В 1941 году началась война. Меня мобилизовали в трудовые резервы, мама к тому времени вышла из больницы и работала на эвакопункте. Блокаду мы пережили в Ленинграде, о нашем прошлом будто забыли. Но в 1952 году еще раз мне все припомнилось. 10 лет уже, как я работала, и хорошо работала, и вот кто-то решил рекомендовать меня в партию. Пришлось мне открыть тайну. Сняли меня с доски почета и т. п. Но вскоре умер Сталин, разоблачили Берию и стали люди узнавать о судьбах репрессированных. Написали и мы запрос Ворошилову, казалось, что он добрый и порядочный человек, но ответа мы не получили.
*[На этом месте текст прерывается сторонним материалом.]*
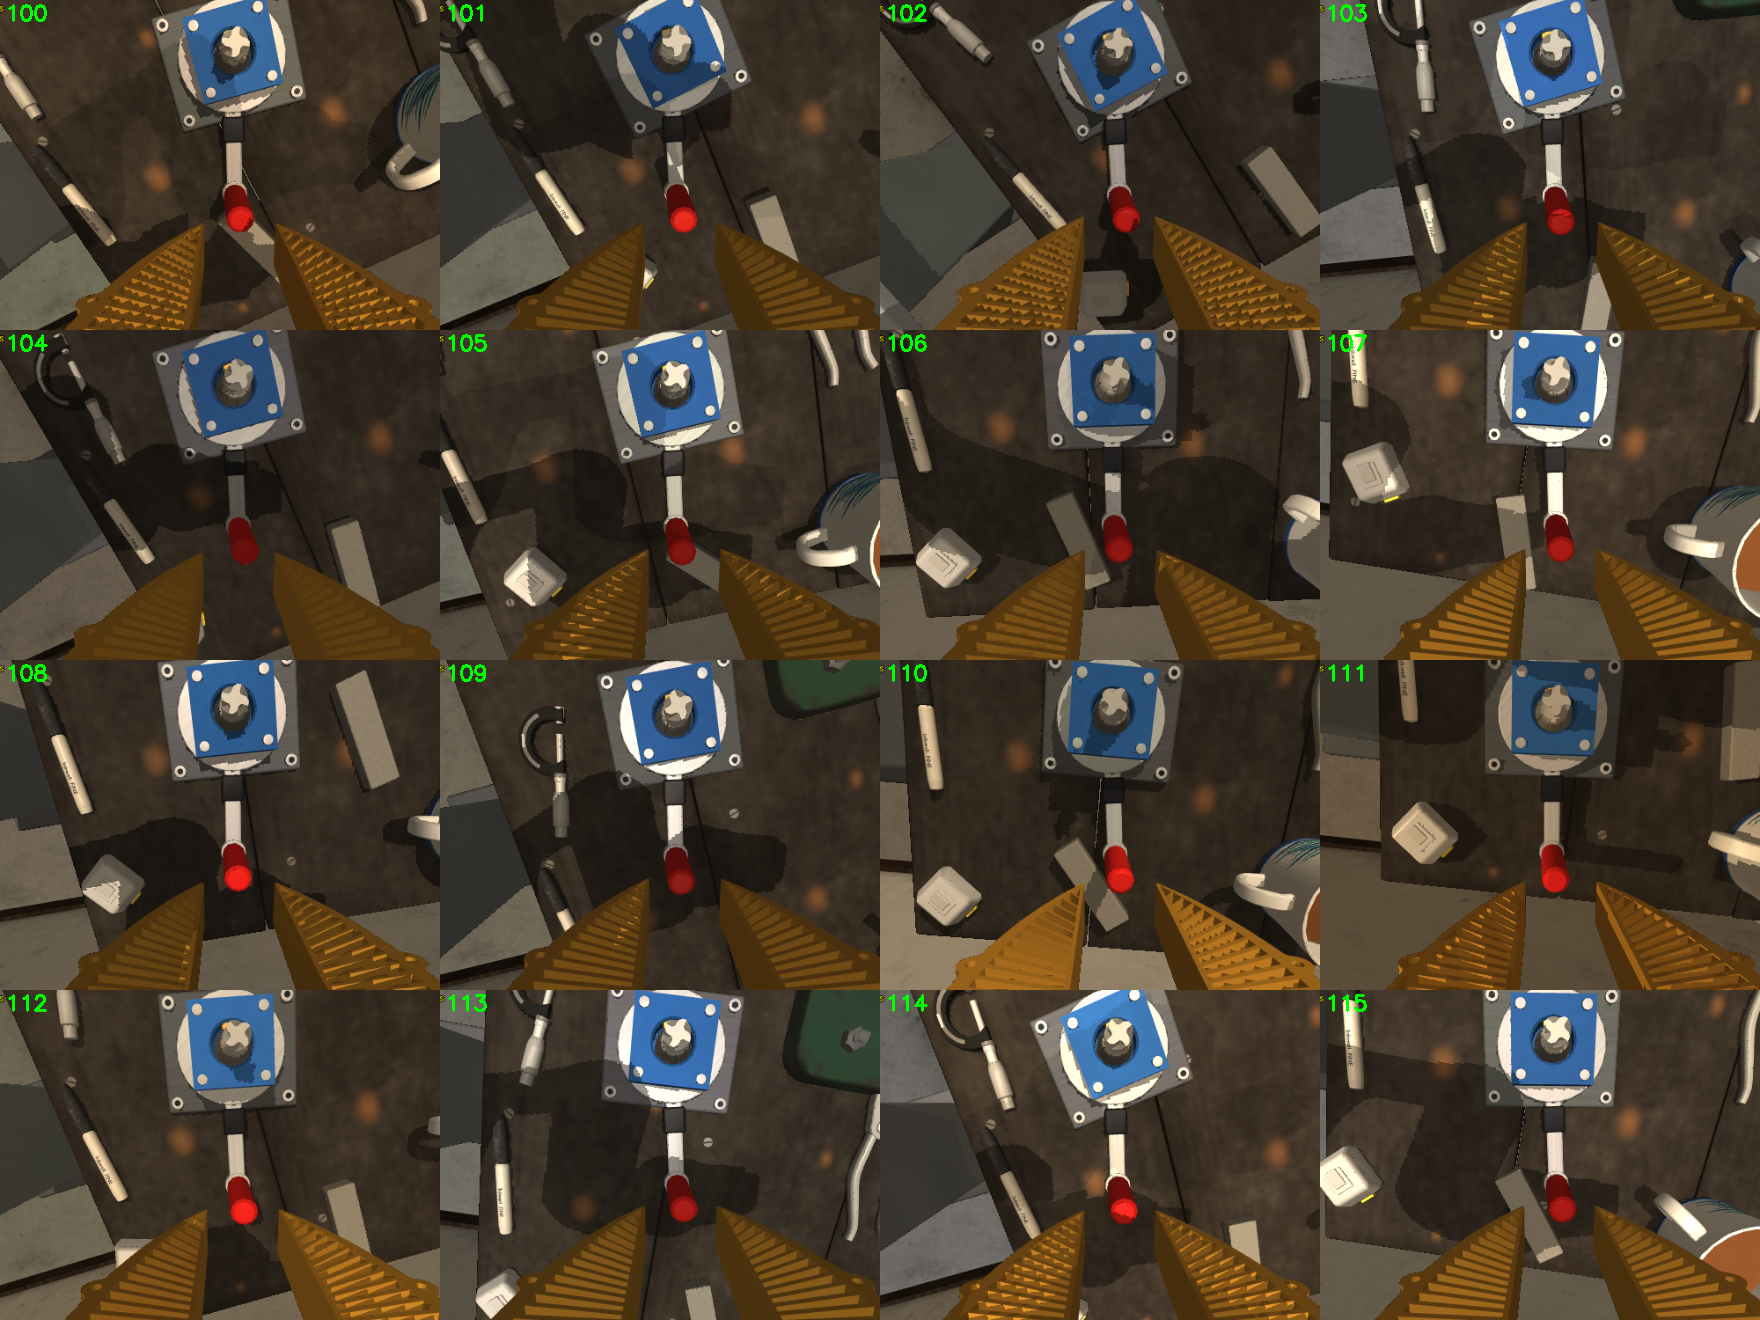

И только в 1957 году, когда мамы уже не было в живых, меня вызвали в Большой дом и сказали, что доброе имя отца будет восстановлено. А потом получила я справку о реабилитации своих родителей. Конечно, я благодарна за это Н. С. Хрущеву. И все же не могу я полностью вычеркнуть из памяти всего,
что поломало жизнь нашей семьи. Не все, как Стомоняковы или Ефремовы, старались помочь. Большинство говорит, что ничего не знало, потому и проявляли себя не с лучшей стороны. А мне кажется, просто стыдно людям признаться, что свою шкуру спасали, вот и говорят, что ничего такого не было. Но как можно было не знать, если даже 10-летние дети знали? И понимали: все, что случилось, должно быть скрыто, а то будет еще хуже.
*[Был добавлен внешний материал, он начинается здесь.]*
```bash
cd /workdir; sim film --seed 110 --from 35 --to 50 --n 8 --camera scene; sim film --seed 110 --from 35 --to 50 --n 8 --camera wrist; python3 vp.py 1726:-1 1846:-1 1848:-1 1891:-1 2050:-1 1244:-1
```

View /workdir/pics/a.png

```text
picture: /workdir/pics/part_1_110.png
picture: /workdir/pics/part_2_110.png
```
Когда сейчас люди продолжают утверждать, что все было нормально, что жили прекрасно, и надоело слушать о репрессиях, это очень низко и больно. Еще хочу добавить, что у меня сохранились фотографии 1911 года, где братья Стомоняковы еще молодые. Мне кажется, что сами по себе эти фотографии могут представить интерес.
Ленинград
16 января 1989 г.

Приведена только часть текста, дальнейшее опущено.